The letter further stated that the IMF considered it "very important that the House now passes the bill without further delay (before the end of the year)."
Rosales said Rodlauer's letter to Fuentebella was an insult not only to the energy committee chairman but to the entire chamber.
She said lawmakers are answerable to the people who elected them and who will judge them in next year's elections, not to the IMF or any international lending institution.
"The House is not a rubber stamp to approve what some government functionaries promise the IMF," added the sectoral lawmaker who counts herself with the opposition bloc in the House.
She also lambasted Rodlauer's implicit threat that the IMF would withhold financial assistance to the Philippines should there be further delay in the passage of the power sector restructuring measure, which would pave the way for the privatization of the National Power Corp. (Napocor).
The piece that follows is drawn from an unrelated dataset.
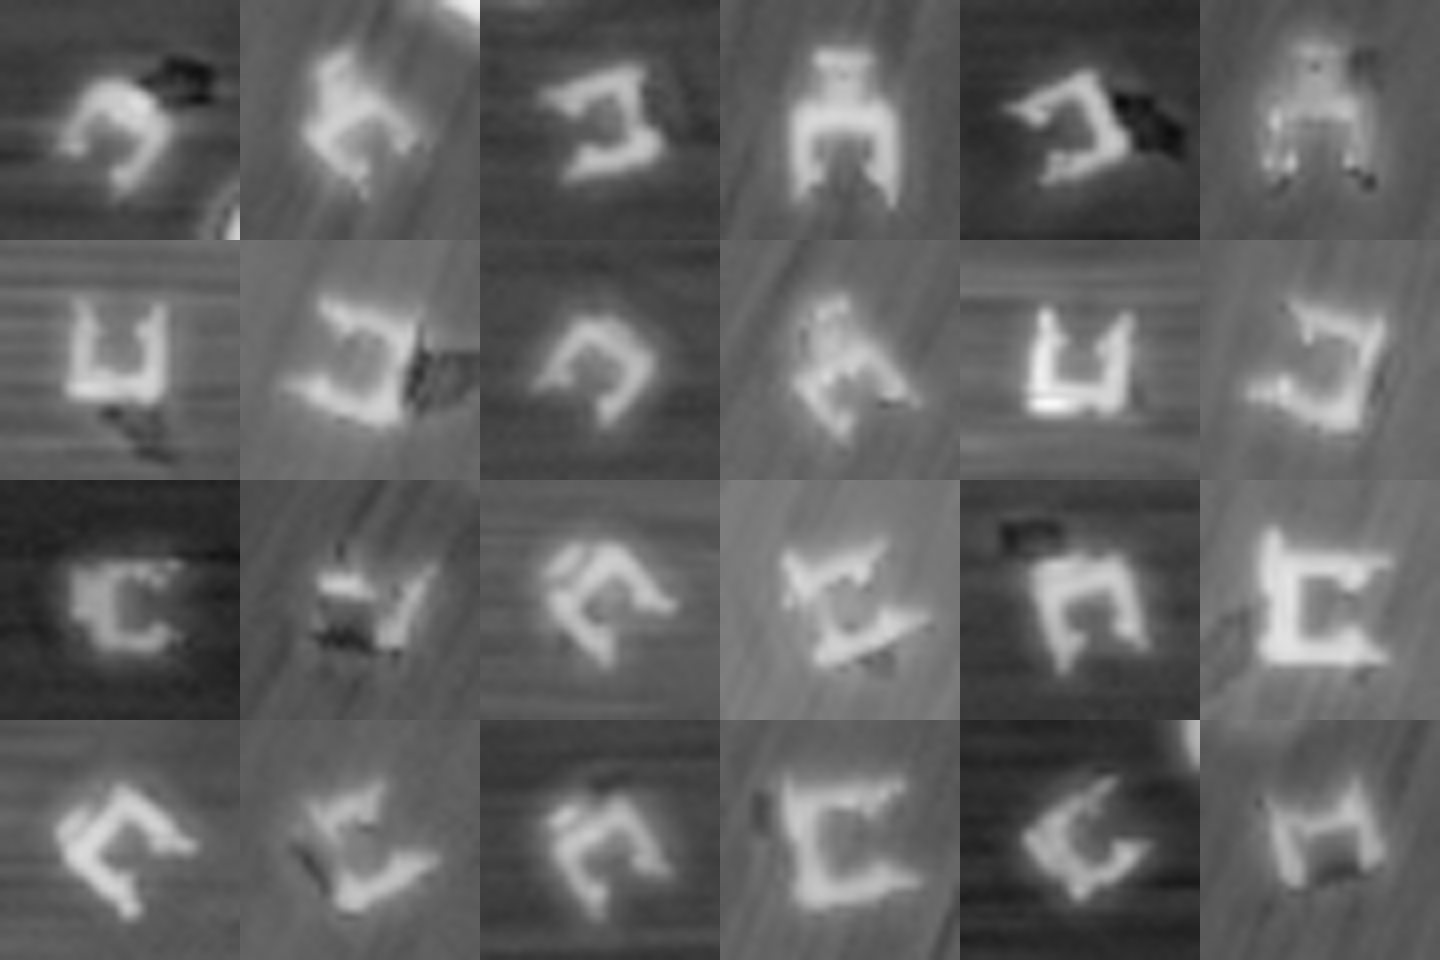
"There is a term for this. They call it pure and simple blackmail --blackmail of the vilest, lowest and cheapest kind," she said.
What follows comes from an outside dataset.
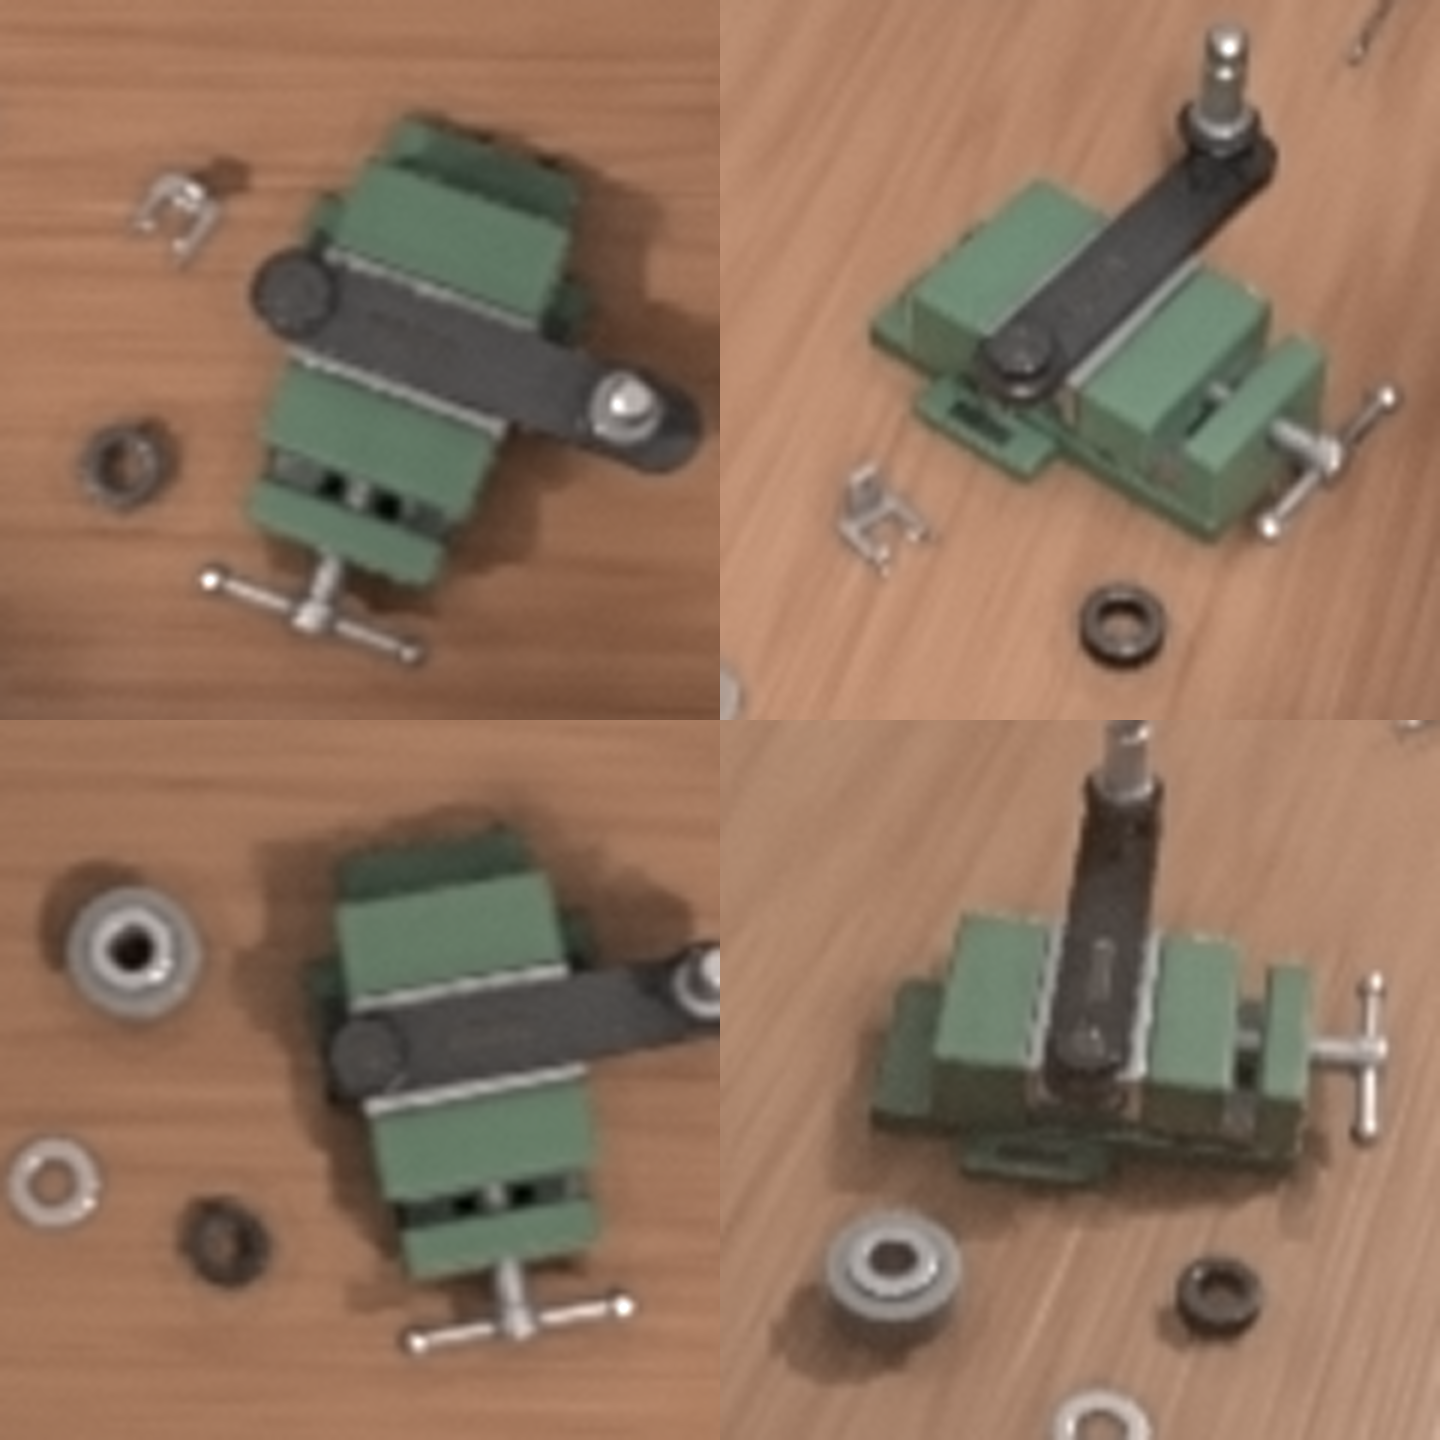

She informed her colleagues that the Asian Development Bank has recently given the Department of Energy a $700,000 grant for the conduct of a study on how consumers would be affected by the sale of Napocor.
"Thus, it would be logical that we wait for the results of this study first, before rushing into the dark," she said.
Passage of the power measure has run into delays largely because of objections raised by many opposition and administration congressmen who claim that the proposed reforms would only result in more power cartels and higher electricity cost for consumers.
Earlier, former senator and now Rep. Ernesto Herrera (LAMP, Bohol) criticized the restructuring measure's authors and sponsors for wanting to socialize "stranded costs" (referring to Napocor's P600 billion loans) and "privatize profits."
He said without its loans, the bulk of which would be assumed by consumers under the bill, Napocor would be earning at least P3 billion a year in clean profits.
"That is the kind of money that makes prospective buyers (of Napocor) salivate," he said.